I was finding new ways to express myself because you couldn’t go out, you couldn’t dress up. We were wearing pajamas every day! We were on video calls some days for 14 hours a day and I was finding it so draining.

One of the things that I did that gave me a little bit of self-expression was dressing up for Friday team happy hours as different characters. I was Madonna, Mugatu, a Grecian goddess, a fortune teller, a rainbow, a disco ball…you get the idea!

What’s even more interesting is that I started to post about it on LinkedIn and share it with our customers.

When I would have customer meetings, I would tell them what I was doing and we would have an entire conversation about it.

Our customers would ask me to show up like that for our meetings! I’m serious.

Our team happy hours (and my costumes) became a conversation piece, but they also allowed our customers to be a little bit more themselves in our meetings because I was expressing myself.


My authenticity created an opportunity to connect deeply with our customers.

When you’re trying to stand out and differentiate yourself in the world — as many sellers aim to do! — it can be helpful to interrupt the “pattern” of normalcy that your customers are living and working within.

Similar to my example of modeling authenticity with my customers, leaders have the power to pave the way for their people to be authentic by role modeling authentic behavior.

Leaders can do so much without having to change a policy or rework a workflow or implement new training. Just showing up differently and modeling a new way of being can have such an impact on your team and the people in your life.

Common misconceptions about authenticity.

Misconception: people will see you as weak, weird, or inappropriate.

One of the biggest misconceptions about practicing authenticity is the belief that others won’t accept you or that they’ll judge you if you show up differently.

We worry A LOT about what our peers, customers, managers, friends, and family think about us. But this worrying is only our assumption of how others might act — it is not a true indicator of their behavior!

What typically happens when we are truly authentic, is that our vulnerability and honesty pull other people toward us like a magnet!

Misconception: authenticity isn’t showing your “mess”; it’s about being your best (as in…your most integrated self).

We hear and read a lot about how managers and leaders are worried that if they give their people “permission to be authentic” then they will show up at work in their pajamas, half asleep in customer meetings.

This is a huge misconception ——– authenticity is not about casual Fridays!!!

Another example is when people use being authentic as an excuse for being blunt or straightforward, or as a cover or defense mechanism to protect their ego.

While that may be the definition of authenticity if we’re living in The Upside Down from Stranger Things, in this shared reality we’re currently experiencing…authenticity is NOT an excuse or justification for a way of being (or behaving) in a reactive manner.

If you’ve ever said or heard someone else say things like…

“That’s just the way I am.”

“That’s the way I’m built.”

“It’s gotten me this far.”

“I’m just being real.”

…in a reactive or defensive manner, then you’ve seen the co-opted, upside-down version of authenticity.

This leads us to another misconception…

Misconception: authenticity is a fixed state.

Practicing authenticity is about having more possibilities, choices, and freedom for how you consciously respond and show up in every present moment.

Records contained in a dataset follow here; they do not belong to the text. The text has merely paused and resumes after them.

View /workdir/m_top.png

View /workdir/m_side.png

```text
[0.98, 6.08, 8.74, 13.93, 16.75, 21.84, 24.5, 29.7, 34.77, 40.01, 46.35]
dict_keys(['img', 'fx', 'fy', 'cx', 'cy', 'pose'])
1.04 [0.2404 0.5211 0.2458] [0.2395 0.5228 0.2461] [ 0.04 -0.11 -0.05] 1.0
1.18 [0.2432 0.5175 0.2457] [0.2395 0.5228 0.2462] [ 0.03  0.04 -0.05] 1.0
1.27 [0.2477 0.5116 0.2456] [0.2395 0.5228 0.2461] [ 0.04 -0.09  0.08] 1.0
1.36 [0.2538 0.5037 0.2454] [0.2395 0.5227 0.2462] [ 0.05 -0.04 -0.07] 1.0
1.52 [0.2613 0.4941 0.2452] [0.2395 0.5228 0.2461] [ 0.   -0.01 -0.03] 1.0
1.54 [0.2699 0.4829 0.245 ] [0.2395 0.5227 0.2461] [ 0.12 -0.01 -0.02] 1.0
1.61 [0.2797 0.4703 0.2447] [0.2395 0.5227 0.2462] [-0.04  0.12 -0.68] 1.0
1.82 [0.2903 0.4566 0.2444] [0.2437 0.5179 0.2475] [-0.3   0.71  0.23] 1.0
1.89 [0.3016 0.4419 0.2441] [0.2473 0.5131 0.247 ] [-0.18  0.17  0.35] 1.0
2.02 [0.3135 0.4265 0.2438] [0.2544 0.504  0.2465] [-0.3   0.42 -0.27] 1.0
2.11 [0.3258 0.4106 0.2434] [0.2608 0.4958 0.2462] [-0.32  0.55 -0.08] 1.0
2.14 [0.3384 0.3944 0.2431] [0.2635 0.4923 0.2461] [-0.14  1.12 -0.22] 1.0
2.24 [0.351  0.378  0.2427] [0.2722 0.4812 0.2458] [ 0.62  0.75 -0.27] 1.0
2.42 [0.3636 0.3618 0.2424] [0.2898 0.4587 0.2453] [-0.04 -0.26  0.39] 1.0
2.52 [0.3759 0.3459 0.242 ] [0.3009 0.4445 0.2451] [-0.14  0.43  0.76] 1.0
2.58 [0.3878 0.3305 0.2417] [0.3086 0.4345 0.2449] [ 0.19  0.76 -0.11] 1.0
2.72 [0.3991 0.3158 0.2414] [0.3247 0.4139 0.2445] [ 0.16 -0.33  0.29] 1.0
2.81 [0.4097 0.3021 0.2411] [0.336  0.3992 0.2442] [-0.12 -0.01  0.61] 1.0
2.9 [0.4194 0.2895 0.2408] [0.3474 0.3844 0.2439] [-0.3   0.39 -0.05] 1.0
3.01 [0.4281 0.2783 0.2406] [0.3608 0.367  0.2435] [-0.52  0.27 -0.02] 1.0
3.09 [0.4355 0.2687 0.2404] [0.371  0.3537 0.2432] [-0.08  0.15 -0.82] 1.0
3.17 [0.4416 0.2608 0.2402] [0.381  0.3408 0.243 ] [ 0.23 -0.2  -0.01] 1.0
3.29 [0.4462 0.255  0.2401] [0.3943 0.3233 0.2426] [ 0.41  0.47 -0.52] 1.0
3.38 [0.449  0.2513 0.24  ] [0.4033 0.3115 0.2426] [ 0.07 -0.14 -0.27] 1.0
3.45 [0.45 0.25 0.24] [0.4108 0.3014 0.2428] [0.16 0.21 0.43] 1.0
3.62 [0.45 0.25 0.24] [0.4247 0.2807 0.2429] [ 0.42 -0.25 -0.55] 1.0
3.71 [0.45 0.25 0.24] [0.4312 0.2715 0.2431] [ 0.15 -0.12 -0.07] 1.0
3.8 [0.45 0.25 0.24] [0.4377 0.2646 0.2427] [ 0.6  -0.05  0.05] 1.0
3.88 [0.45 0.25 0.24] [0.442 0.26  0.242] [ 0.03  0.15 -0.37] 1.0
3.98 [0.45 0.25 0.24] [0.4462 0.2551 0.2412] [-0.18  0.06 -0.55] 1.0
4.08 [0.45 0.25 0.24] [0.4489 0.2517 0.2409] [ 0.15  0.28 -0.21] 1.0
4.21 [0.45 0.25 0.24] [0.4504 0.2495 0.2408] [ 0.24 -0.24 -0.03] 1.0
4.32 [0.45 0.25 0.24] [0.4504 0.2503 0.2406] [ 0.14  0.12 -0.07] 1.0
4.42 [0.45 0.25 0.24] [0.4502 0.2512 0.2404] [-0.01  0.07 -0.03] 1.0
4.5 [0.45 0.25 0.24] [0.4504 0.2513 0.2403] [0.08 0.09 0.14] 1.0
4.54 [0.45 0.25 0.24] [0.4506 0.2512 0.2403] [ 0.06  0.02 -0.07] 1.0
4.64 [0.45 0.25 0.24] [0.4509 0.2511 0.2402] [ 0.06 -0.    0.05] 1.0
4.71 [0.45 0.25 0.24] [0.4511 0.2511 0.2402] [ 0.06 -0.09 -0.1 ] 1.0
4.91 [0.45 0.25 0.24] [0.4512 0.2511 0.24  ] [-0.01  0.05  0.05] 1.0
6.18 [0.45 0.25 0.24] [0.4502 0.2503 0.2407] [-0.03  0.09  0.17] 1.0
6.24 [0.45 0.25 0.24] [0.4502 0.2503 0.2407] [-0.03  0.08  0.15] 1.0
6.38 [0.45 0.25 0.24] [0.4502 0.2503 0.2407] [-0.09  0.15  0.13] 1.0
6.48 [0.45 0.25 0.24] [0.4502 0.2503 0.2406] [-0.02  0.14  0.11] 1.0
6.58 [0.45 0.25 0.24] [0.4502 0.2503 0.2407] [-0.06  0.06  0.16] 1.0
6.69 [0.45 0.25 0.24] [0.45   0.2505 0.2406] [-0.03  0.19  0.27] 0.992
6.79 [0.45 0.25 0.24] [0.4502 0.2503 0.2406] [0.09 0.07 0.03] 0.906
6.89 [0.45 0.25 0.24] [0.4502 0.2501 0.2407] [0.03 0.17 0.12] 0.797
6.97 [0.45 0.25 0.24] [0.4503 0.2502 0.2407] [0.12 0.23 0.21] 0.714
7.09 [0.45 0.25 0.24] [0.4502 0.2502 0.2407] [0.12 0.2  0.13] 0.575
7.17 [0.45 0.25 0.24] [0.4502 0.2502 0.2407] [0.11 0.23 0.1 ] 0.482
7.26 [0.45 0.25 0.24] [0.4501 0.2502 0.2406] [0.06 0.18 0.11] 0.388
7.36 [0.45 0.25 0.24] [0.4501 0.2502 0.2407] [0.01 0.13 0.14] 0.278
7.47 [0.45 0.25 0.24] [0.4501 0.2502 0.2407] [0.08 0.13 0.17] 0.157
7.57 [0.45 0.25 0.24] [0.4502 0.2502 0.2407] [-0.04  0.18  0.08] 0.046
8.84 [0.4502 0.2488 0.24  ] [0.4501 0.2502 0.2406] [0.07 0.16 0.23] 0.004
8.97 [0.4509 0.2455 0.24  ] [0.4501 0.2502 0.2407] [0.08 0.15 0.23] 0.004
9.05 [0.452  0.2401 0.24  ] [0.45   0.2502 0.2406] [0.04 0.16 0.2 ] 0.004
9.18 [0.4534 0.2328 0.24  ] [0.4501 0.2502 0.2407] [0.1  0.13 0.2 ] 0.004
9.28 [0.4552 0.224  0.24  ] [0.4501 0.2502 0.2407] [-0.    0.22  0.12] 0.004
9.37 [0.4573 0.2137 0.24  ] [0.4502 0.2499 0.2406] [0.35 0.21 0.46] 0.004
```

It’s about choosing how you respond to the world, embracing that, and being really powerful inside of that.

And that’s hard work!

Misconception: authenticity is an act of rebellion.

Oftentimes we see authenticity as a form of rebellion like it’s risky behavior that maybe you shouldn’t be doing.

What will people think?

This also goes back to the example of leaders thinking that if they give their people permission to be authentic it means that their people are going to start doing a lot of things that they don’t want them to do!

It’s like we view authentic behavior as kindling for a kind of rebellion.

The interesting thing is that “rebellion” requires that we go against something, like a system or a belief.

Acting against something means that there has to be a standard that we are holding up and comparing people to.

Authenticity is creating and living into a genuine, individual model of excellence, not copying or replicating a standard that someone else sets for us.

So, when authenticity FEELS like a rebellion, it means we need to examine the standard we’re using for comparison.

Where did this model of excellence come from?

Who created it?

What were their motivations?

How am I holding myself and others against this standard?

Why am I holding myself and others against it?

Is this standard in alignment with my values?

What does excellent look like for ME?

How is it different from the “standard”?

Practice being authentic NOW.

There are many ways you could begin, but I recommend that you contemplate what is important to you in your life. What are your core values?

And, dig a bit deeper, because when you take look, all of the things that immediately flood into your head are likely going to be values that someone else has set for you.

We are so practiced at getting our cues externally and working toward an external model of excellence that it can actually be difficult to discern what our true personal values are!

So, no action steps. Instead, contemplate. Get curious.

For each value that comes up, turn it over in your mind and play with it a bit.

Ask yourself, “Why is this important to me?”, until you can uncover whether or not this value is something you truly find meaningful and worthwhile, or if it is something that you think you SHOULD find meaningful and worthwhile.

The distinction is critical.

Personally, I review my values yearly and check in with them at least quarterly to see if my behaviors, contribution, and way of being are in alignment (it’s actually one of my values to live by my values! Meta!).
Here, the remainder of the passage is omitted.